Luc Moreau lifted his glass.
'To
Simone Betancourt. May she rest with the angels.'
'To
Simone Betancourt.' Emmanuel downed the whisky and motioned for another round.
The
sun was rising and as the neon lights of Montmartre flicked off one by one, a
bright river of sunshine began to flow over the cobblestoned streets. Two young
prostitutes in high heels and low-cut silk dresses stopped to light candles at
a roadside shrine to the Virgin Mary.
Inspector
Moreau lifted his glass again. They had an unspoken agreement that this morning
they would hammer the bottle. 'To the other woman whose unjust death gave you a
thirst for justice.'
'What?'
Emmanuel put his whisky down.
'To
the woman whose memory brought you onto this case,' Moreau said. 'The dead
cannot be honoured if they are not named.
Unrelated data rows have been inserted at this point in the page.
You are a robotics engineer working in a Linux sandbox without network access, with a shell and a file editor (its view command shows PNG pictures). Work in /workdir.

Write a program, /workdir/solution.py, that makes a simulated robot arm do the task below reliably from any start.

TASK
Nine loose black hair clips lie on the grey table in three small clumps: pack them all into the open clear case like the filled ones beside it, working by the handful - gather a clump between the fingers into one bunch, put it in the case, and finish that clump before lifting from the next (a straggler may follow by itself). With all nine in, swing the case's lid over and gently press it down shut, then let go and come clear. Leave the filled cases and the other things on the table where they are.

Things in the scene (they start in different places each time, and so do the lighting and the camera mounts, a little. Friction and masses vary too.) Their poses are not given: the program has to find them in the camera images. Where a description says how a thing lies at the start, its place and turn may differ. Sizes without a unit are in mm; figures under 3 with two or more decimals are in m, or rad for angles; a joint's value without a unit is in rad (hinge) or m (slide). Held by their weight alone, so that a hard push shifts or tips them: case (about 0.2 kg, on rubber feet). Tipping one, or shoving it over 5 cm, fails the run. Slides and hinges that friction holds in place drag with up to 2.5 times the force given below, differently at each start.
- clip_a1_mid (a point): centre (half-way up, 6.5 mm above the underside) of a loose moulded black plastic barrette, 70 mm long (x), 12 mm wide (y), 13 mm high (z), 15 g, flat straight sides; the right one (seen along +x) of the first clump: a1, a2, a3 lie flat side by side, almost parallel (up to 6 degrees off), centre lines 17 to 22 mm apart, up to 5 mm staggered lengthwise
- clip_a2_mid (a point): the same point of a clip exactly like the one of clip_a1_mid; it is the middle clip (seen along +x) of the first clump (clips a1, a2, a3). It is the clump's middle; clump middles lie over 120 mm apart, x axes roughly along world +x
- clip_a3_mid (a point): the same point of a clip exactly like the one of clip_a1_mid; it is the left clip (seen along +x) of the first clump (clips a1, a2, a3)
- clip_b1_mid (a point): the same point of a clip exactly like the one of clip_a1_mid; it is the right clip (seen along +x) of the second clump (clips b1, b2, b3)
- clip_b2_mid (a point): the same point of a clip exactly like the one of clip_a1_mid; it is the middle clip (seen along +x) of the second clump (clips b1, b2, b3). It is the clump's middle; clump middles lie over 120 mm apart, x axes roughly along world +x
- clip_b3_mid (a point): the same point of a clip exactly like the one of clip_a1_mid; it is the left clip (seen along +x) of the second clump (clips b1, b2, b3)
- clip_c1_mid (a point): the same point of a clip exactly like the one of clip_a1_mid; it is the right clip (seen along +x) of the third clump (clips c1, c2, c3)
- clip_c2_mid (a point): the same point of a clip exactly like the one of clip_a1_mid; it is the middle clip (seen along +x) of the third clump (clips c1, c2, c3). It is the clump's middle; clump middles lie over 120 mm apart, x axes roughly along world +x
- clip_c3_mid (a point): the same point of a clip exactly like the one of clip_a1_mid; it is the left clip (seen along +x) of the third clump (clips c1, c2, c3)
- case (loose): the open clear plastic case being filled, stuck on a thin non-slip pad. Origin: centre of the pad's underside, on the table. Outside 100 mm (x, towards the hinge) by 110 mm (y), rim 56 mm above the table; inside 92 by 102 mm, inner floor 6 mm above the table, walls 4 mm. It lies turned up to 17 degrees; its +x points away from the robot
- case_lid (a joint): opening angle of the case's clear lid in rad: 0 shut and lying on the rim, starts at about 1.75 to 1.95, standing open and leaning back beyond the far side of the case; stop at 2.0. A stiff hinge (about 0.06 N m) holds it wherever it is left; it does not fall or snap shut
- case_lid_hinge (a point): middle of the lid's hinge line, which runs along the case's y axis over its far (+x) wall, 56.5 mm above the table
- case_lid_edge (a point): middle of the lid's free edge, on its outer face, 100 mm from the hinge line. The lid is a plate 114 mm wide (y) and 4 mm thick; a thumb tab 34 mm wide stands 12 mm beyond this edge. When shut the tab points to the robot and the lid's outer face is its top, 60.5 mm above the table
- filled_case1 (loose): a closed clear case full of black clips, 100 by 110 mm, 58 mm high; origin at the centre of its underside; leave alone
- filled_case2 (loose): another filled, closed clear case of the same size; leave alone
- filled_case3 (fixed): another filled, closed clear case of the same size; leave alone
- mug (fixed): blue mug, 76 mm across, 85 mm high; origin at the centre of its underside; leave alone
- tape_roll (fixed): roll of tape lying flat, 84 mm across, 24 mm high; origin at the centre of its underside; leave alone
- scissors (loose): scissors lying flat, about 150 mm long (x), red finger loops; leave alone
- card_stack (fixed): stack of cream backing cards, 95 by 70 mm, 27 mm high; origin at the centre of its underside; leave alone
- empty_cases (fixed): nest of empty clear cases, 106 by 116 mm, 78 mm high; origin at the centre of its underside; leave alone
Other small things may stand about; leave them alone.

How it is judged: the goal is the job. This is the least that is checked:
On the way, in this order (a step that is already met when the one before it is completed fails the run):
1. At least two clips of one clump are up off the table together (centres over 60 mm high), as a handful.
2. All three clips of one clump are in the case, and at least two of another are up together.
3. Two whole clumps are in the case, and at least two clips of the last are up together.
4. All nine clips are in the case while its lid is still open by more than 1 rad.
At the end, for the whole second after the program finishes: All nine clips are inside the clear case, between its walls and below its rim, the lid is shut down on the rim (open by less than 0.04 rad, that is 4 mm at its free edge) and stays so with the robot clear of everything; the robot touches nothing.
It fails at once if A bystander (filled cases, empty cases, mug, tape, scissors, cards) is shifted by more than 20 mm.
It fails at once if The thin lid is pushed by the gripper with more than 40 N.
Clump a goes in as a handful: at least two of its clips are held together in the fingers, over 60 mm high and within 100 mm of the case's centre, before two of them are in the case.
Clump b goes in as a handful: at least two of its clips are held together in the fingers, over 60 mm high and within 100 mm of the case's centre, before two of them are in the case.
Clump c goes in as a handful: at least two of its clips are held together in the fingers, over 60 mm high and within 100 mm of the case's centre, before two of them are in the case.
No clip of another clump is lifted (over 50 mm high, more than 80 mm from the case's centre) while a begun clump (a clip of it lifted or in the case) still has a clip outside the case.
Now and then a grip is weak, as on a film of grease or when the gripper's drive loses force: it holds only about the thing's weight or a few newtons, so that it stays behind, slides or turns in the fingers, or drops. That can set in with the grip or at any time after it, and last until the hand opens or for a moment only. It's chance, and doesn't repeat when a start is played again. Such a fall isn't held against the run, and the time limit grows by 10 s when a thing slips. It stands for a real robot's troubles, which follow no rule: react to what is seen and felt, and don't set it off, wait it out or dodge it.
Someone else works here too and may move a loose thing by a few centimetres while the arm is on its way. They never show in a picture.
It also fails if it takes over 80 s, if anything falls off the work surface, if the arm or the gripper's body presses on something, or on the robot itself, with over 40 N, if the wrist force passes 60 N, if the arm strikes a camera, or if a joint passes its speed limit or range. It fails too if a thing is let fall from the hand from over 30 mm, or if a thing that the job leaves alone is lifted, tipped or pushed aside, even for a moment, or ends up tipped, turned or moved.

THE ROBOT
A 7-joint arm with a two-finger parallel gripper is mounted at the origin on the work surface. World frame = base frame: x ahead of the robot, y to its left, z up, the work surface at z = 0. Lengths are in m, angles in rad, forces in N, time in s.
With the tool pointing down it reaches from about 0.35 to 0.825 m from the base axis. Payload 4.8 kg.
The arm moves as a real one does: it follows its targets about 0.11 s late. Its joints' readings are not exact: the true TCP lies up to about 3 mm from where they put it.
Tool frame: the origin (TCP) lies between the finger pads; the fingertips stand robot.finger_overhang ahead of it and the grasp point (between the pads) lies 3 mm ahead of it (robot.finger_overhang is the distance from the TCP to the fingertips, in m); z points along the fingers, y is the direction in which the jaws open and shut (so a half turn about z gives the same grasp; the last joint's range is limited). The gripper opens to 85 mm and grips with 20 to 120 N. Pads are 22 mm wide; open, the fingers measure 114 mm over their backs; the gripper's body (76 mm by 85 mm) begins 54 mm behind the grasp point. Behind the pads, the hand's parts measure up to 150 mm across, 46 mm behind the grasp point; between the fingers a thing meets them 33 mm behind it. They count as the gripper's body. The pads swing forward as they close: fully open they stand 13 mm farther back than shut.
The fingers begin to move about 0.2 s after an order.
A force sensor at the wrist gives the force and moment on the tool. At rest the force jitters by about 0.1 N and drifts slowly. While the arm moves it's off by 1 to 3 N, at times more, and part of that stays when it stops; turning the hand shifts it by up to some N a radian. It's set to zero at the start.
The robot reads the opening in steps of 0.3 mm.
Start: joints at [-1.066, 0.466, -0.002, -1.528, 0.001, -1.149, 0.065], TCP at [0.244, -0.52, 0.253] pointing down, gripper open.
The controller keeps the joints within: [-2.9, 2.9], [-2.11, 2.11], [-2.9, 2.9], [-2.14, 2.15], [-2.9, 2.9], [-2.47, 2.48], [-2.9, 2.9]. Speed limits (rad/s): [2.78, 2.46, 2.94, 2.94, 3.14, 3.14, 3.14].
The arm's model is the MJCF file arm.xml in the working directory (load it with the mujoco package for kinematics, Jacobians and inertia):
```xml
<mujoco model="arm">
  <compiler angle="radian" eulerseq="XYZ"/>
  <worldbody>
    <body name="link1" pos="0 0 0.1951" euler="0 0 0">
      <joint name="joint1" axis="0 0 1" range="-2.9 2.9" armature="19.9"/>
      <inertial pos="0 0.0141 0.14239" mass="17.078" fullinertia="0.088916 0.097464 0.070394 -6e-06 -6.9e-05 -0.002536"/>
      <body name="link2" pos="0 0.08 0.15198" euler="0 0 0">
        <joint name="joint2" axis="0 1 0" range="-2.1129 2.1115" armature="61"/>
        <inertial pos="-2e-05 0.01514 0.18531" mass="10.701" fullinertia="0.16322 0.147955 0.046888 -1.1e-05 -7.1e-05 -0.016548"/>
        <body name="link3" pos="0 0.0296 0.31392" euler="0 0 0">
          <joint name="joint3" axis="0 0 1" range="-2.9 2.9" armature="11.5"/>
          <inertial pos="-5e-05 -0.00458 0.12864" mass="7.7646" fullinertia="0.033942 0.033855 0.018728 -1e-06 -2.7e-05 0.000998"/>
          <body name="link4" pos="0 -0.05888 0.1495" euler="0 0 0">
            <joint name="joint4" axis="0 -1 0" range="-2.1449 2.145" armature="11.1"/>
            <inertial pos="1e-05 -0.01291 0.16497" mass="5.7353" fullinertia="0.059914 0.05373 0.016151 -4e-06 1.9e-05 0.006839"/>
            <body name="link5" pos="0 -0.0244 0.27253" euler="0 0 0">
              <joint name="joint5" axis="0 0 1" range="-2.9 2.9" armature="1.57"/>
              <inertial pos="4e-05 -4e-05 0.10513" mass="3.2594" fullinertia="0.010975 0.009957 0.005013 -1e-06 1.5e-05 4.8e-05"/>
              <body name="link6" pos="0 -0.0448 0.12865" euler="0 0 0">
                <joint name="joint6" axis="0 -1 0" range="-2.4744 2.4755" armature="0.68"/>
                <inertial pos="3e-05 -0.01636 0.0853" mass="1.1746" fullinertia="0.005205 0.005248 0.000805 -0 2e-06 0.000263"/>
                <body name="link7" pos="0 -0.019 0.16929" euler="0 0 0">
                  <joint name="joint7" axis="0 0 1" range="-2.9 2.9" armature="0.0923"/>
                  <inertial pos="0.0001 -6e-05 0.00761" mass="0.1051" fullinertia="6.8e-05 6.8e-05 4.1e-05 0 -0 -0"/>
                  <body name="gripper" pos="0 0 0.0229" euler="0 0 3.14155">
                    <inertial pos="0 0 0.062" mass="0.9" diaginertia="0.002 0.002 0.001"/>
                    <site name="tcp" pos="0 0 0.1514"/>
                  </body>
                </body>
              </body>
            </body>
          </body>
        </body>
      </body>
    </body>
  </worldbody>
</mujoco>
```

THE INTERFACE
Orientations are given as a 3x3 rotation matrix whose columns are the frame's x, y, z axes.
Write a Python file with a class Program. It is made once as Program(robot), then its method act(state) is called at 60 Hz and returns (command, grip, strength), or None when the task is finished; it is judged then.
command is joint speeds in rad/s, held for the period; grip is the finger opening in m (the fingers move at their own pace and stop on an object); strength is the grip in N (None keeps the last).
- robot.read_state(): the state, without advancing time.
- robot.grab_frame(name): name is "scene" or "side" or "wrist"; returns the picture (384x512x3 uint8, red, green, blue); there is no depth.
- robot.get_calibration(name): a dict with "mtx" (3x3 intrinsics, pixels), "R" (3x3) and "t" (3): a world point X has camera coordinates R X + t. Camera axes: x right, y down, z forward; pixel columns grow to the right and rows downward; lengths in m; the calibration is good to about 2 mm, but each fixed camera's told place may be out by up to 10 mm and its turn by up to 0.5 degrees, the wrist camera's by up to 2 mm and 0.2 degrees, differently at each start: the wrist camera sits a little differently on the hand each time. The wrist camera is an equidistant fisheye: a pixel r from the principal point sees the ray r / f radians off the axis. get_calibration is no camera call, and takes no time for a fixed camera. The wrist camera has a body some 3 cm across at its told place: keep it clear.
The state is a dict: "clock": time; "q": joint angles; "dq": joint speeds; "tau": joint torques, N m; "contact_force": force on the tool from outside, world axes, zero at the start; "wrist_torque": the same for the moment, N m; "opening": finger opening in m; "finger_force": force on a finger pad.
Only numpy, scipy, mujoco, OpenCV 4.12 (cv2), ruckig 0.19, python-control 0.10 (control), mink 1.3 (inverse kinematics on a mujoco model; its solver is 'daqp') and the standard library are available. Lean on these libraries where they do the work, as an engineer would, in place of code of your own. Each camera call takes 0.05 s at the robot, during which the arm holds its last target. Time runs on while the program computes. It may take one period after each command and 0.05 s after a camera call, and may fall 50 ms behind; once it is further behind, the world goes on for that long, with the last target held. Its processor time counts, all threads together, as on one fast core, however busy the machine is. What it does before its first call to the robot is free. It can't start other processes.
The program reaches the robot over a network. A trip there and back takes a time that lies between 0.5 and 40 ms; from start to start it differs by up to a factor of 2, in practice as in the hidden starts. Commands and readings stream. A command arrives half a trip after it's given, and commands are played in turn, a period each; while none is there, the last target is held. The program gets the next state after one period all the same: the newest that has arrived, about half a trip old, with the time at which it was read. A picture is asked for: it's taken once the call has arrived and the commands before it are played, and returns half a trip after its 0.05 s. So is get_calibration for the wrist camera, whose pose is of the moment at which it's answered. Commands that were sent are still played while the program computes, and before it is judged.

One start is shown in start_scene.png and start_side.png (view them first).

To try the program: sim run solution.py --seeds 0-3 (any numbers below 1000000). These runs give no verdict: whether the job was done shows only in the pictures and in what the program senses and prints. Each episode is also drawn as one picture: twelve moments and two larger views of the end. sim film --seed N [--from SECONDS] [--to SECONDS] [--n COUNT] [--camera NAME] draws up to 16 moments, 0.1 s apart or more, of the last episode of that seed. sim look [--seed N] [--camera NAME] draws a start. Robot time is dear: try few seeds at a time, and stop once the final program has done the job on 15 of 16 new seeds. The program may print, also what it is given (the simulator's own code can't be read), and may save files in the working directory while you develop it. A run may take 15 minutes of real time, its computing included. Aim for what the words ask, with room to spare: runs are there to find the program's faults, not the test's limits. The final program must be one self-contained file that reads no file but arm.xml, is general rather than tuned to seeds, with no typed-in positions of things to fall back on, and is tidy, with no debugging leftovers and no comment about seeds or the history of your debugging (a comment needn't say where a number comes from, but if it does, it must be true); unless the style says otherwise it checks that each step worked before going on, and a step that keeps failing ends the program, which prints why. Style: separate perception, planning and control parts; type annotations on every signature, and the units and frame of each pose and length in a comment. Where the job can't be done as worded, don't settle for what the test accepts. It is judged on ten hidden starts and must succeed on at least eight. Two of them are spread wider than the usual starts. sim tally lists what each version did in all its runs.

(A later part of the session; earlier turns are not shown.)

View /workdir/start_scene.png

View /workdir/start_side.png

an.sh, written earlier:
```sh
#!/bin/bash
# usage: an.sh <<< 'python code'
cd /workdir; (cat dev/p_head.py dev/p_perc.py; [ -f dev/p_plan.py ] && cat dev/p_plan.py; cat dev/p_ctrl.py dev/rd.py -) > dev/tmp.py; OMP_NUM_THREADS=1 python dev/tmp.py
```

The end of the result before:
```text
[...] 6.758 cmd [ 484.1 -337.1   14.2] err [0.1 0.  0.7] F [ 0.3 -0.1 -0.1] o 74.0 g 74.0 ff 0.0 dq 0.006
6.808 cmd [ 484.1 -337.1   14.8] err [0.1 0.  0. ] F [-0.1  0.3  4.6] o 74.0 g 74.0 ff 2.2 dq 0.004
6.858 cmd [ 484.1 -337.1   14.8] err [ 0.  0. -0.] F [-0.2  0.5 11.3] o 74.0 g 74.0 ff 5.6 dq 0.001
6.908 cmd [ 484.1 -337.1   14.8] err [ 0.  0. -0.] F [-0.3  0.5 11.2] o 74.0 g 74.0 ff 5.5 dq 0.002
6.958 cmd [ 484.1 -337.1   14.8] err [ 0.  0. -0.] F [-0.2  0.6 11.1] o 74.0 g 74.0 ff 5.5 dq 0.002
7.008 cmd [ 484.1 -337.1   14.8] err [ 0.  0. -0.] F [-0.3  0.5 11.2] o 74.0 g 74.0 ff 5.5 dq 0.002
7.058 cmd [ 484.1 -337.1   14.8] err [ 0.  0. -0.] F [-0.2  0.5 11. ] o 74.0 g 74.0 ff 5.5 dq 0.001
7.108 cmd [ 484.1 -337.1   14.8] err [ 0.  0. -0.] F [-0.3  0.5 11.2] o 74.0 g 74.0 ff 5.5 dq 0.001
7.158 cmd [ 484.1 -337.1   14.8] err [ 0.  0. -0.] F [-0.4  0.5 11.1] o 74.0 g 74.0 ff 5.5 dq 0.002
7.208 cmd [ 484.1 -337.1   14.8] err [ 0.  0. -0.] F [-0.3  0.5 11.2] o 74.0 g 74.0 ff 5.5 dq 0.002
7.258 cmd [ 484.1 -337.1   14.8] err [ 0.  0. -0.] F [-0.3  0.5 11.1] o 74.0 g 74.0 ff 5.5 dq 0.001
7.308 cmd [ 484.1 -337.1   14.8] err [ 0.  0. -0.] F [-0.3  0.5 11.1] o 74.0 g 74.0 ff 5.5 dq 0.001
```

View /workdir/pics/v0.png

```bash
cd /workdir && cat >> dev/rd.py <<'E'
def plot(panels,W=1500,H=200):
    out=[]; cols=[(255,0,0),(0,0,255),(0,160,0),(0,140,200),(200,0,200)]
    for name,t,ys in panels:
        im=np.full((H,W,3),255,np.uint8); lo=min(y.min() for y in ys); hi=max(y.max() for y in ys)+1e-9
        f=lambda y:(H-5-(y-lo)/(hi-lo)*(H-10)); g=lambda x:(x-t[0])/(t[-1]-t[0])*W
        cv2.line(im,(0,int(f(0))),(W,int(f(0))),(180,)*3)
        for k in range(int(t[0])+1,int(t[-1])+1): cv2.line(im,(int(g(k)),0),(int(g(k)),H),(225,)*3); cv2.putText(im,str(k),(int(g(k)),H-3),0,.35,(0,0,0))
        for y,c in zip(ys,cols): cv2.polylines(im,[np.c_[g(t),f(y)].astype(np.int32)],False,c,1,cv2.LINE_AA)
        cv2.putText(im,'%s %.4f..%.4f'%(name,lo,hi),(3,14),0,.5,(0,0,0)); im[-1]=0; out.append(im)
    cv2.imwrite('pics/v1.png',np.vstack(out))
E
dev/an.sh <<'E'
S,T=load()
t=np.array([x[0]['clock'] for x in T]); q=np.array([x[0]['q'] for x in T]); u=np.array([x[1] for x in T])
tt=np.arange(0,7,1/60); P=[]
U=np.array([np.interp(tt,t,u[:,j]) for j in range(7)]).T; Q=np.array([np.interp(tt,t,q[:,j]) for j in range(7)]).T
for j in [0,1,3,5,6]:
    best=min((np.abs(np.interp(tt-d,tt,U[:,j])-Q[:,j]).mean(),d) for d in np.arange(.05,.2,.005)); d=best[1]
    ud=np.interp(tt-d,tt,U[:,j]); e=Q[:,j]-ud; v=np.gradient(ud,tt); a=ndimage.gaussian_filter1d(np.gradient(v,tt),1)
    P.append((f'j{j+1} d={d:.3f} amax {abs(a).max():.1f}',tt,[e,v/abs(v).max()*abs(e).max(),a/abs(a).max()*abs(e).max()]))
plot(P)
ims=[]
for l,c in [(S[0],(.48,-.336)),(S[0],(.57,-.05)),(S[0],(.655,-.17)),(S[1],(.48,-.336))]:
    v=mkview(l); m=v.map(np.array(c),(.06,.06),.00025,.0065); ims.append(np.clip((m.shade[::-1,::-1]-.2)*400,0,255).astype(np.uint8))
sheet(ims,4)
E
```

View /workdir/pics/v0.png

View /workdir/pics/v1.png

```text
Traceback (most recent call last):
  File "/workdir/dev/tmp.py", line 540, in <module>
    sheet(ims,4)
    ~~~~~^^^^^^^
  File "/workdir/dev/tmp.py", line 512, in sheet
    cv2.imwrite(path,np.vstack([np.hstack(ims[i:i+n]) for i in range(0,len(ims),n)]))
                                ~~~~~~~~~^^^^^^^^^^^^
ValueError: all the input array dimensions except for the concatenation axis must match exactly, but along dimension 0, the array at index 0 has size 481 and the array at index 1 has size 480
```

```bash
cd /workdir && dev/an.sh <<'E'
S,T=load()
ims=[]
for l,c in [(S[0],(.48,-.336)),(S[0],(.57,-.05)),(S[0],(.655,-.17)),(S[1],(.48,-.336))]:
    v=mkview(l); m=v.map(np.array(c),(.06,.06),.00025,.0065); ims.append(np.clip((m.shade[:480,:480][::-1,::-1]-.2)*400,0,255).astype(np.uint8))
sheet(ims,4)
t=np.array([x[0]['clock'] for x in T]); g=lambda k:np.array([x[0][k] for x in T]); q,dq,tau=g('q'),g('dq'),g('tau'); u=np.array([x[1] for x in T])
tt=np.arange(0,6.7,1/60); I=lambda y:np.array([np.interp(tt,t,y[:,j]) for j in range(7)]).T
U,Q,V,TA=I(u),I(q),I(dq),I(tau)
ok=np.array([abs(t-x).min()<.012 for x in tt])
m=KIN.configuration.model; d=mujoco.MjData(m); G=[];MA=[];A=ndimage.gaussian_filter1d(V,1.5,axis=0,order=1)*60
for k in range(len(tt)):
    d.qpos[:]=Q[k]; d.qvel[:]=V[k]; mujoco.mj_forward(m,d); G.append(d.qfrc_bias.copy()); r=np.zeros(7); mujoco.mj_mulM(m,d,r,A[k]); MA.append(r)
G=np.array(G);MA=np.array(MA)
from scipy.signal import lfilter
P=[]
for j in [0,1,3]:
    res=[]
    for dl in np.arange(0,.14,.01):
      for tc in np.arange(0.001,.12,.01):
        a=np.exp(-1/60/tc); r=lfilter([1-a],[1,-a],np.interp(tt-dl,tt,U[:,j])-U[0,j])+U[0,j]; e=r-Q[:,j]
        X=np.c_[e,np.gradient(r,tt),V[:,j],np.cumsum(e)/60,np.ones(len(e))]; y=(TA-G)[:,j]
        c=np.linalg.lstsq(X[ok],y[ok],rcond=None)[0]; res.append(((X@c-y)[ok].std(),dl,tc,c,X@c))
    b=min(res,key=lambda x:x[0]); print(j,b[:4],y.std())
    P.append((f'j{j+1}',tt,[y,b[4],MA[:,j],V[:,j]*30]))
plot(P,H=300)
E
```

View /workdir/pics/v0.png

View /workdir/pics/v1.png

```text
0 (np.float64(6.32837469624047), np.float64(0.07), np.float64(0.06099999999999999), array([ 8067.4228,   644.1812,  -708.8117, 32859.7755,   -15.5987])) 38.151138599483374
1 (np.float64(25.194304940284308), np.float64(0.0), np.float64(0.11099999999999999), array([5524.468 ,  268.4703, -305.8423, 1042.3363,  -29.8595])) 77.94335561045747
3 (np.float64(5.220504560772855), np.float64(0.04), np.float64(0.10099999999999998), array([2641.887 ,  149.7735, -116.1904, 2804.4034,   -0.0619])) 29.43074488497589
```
Even the unknown soldier has a marked
grave, does he not?'
To
honour the dead and have no fear of them . . . well, that was easier said than
done. To bring them into the daylight and speak their names was dark magic. In
a dim Parisian bar, half a world away from South Africa, Emmanuel conjured her
into flesh: a silky-haired woman with green eyes and an easy laugh, careless
with her beauty. Tired from working long hours but certain that her son would
break free of Sophiatown and inhabit a world that she had only dreamed of.